Producent dedykuje go skórze wymagającej nawilżenia, czy rzeczywiście ma tak dobre działanie? I przede wszystkim czy jest wart swojej ceny? O tym w dzisiejszym poście :)

Nasz produkt kupujemy zapakowany w pastelowy kartonik z uroczą ilustracją zwierzątka. W moim wypadku borsuka. Trzeba przyznać, że przyciąga wzrok na sklepowej półce i mi osobiście bardzo się podoba :)
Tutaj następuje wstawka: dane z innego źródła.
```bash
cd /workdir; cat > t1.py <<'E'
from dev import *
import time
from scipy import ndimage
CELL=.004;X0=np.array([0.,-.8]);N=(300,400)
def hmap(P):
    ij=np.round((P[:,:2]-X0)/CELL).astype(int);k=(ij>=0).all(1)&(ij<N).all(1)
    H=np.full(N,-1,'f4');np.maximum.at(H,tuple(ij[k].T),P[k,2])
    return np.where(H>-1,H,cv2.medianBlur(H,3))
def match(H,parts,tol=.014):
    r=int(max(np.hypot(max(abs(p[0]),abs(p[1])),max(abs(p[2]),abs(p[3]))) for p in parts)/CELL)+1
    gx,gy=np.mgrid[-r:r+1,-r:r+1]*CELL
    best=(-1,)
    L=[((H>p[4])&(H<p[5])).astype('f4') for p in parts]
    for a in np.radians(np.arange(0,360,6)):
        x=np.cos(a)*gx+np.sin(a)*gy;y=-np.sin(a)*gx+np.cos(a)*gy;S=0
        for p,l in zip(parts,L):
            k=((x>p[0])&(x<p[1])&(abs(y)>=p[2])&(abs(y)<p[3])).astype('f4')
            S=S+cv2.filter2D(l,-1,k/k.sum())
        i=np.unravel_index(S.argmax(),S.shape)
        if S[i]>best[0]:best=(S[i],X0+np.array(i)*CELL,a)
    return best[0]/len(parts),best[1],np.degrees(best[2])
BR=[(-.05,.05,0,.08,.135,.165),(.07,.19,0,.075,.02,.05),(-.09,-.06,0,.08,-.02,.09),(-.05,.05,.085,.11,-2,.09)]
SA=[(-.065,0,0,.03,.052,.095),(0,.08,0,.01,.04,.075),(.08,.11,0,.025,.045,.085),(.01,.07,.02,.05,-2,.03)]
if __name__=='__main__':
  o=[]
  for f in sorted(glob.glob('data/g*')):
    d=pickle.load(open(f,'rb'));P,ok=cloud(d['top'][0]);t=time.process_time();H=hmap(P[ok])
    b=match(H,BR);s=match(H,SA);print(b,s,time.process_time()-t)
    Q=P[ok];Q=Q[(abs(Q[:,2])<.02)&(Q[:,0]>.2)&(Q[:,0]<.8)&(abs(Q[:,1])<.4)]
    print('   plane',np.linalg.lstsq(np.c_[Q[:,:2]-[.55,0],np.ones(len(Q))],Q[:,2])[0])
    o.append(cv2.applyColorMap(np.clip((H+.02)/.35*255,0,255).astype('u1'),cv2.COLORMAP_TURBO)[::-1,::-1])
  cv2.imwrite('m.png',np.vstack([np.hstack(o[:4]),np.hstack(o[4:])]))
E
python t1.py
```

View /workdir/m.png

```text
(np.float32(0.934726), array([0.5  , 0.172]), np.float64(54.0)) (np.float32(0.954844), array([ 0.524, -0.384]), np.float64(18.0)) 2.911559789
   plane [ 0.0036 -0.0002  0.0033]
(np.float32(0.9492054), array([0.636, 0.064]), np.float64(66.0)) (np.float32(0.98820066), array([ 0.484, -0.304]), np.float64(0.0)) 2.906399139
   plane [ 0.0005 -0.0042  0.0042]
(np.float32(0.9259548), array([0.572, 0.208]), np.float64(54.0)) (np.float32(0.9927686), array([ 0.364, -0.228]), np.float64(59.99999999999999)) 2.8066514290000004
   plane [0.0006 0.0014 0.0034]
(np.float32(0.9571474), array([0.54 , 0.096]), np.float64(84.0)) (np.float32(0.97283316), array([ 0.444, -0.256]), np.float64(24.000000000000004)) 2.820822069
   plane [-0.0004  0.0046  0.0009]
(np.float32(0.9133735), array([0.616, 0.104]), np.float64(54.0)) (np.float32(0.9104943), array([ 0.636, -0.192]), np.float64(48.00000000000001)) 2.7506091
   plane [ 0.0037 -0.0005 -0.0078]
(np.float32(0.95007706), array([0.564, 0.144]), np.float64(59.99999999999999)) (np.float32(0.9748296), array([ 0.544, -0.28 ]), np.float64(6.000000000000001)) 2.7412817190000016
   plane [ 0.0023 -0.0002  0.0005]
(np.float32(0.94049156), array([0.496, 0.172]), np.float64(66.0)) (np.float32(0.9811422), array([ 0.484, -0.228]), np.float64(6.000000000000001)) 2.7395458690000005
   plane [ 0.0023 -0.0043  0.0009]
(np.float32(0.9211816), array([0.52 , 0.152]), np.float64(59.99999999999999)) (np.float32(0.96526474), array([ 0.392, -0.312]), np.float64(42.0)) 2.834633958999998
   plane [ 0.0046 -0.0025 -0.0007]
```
 Właściwe opakowanie to aluminiowa tubka o pojemności 50 ml z zakręcanym zamykaniem. Większość z Was pewnie woli miękkie, plastikowe tubki, ja w sumie też :P Ale póki co taka forma nie sprawia problemów, a już mam na wykończeniu ten produkt.

Otwór przez jaki wydobywamy krem jest dość duży, więc trochę ciężko kontroluje się ilość produktu. Sama nakładam go głównie na noc grubszą warstwą, także nawet gdy nałożę go więcej nie przeszkadza mi to szczególnie. Zwłaszcza, że krem bardzo dobrze się wchłania, nawet przy większej ilości! Co na pewno na plus, bo nadaje się także do stosowania w ciągu dnia - od razu można wracać do wykonywanych czynności :)

Pewnie wiele z Was interesuje zapach.. Szczerze mówiąc przy pierwszym użyciu byłam lekko rozczarowana, bo liczyłam na większe wow. Nie mniej jednak woń jest na prawdę przyjemna, przede wszystkim bardzo naturalna i delikatna! Czuć głównie mandarynkę, malina jest gdzieś w tle ;)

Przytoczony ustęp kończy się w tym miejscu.